Three things stacked on top of each other at the same time.
First, the format expanded. FIFA grew the field from 32 teams to 48, which pushes the schedule from 64 matches to 104. Forty extra matches is roughly a 60 percent jump in betting opportunities, and Macquarie analyst Chad Beynon modeled the projection straightforwardly: about half a billion dollars wagered per match, multiplied across that bigger slate, lands you past $50 billion. For comparison, the 2022 World Cup in Qatar drew roughly $35 billion. This tournament is set to add about $15 billion on top of that.
Second, far more Americans can legally play this time. According to the American Gaming Association, about 65 percent of the US population now has legal access to sports betting, up from roughly 40 percent during the 2022 tournament. A World Cup on home soil, in friendly time zones, with two-thirds of the country able to bet legally, is a combination that simply did not exist four years ago.
Third, and this is the part The Edge cares most about, prediction markets are now full participants. Macquarie confirmed its wagering estimate includes activity on prediction-market platforms, not just traditional books. Kalshi and Polymarket are not a sideshow at this World Cup. They are part of the main event.
The expanded field does not just add matches. It adds noise. More games means more chances to be right, and more chances to talk yourself into a bet you would never have made on a quiet Tuesday.
What does the 48-team format actually change for bettors?
The structure is twelve groups of four. The top two from each group advance, plus the eight best third-placed teams, which creates a brand new round of 32 before the bracket looks familiar again. Every team still plays three group matches, so the early weeks are a firehose.
A few practical implications:
- More mismatches early. A 48-team field pulls in more nations that are there to compete for pride more than the trophy. That widens the gap between the strongest and weakest sides in group play, which moves lines to extremes. Big favorites get expensive. The value, when it exists, tends to hide in totals, spreads, and live markets rather than the moneyline.

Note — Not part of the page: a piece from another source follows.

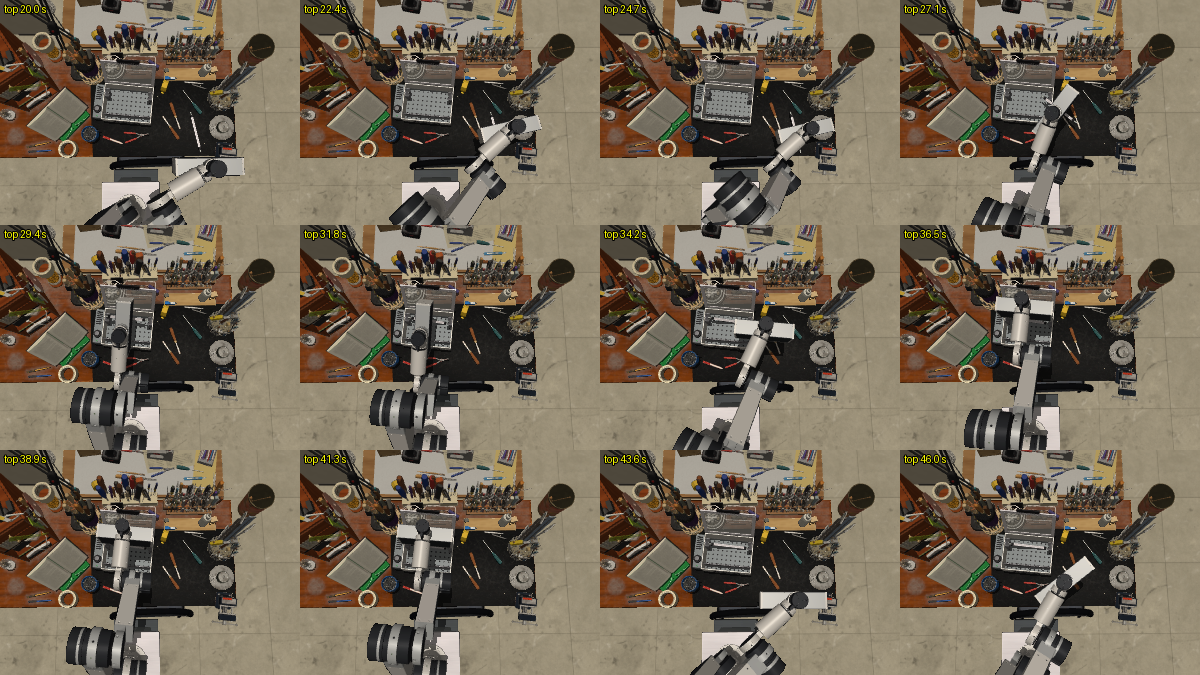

- The third-place math is messy. Teams that finish third can still advance, which changes how sides approach their final group game. A team already through may rest starters. A team needing a single point may park the bus. That motivation read matters more than it did in a clean 32-team bracket, and it is exactly the kind of edge that disappears if you are firing on all twelve games a day without thinking.

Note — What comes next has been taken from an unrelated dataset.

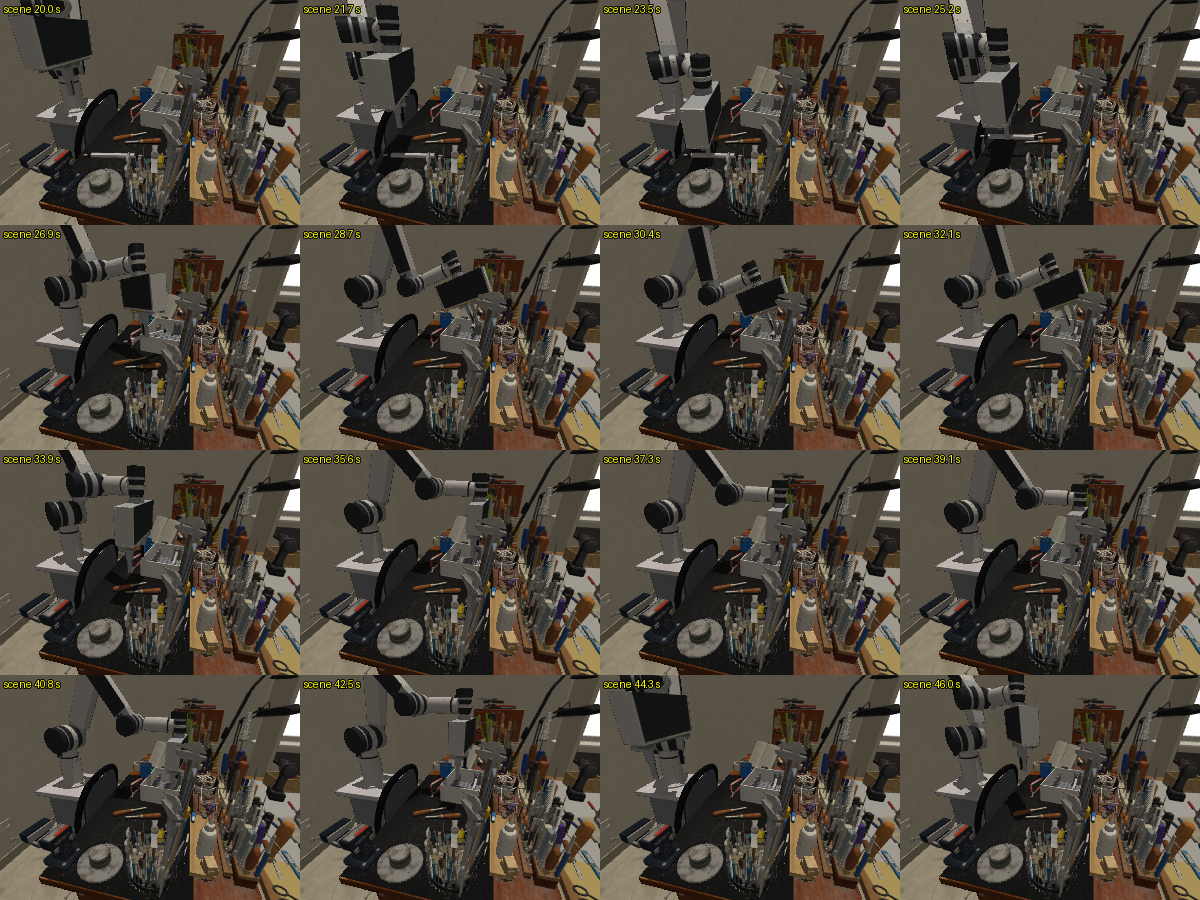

- Sample size is thin. Three group games is not a lot of information. Be honest about how much you actually know versus how much the volume of matches makes you feel like you know.

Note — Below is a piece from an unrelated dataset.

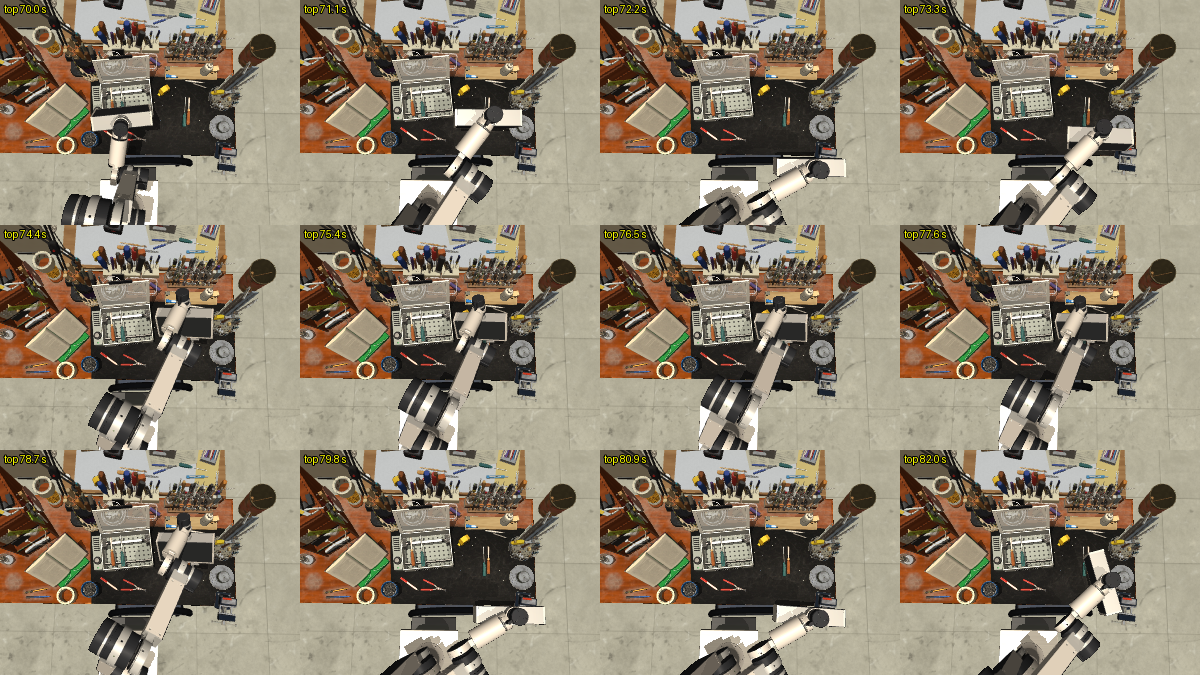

How are Kalshi and Polymarket pricing the tournament next to the sportsbooks?
This is where 2026 looks different from every World Cup before it. You now have three distinct ways to take the same position, and they do not always agree.
On the prediction-market side, the numbers are staggering. Polymarket's World Cup winner market has traded more than $1.8 billion in volume as the group stage opened, with some trackers putting it above $2.1 billion, making it the largest prediction market ever built for a single sporting event. To put that in context, Polymarket's 2024 US election markets traded around $3.6 billion, so a soccer tournament is now operating in the same conversation as a presidential race.
Kalshi is playing it differently. As the only CFTC-regulated prediction exchange offering these contracts to US residents, Kalshi markets are legal financial event contracts available in all 50 states. Its men's World Cup winner market has cleared more than $324 million in volume, smaller than Polymarket but fully inside the US regulatory perimeter.
Then there are the sportsbooks, pricing the same outcomes in traditional odds. Across all three venues the favorites cluster tightly: France and Spain trade as the narrowest co-favorites, with Argentina, England, and Portugal in the next tier. The point is not which favorite you like. The point is that for the first time, a sharp reader can line up the prediction-market price against the sportsbook price on the same bet and take whichever is better. Treat them as equals, because they are.
How do you stay disciplined through 104 matches without chasing?
Here is the honest part. The format and the marketing are both engineered to get you betting more. A 65 percent legal-access country, daily group-stage matches, three platforms competing for your action, and promo offers everywhere. The volume is the trap.
A few rules that travel well:
- Decide your unit before the tournament and do not move it. A bad afternoon does not earn you a bigger bet to win it back. That is chasing, and it is how people who are up in week one are broke by the quarterfinals.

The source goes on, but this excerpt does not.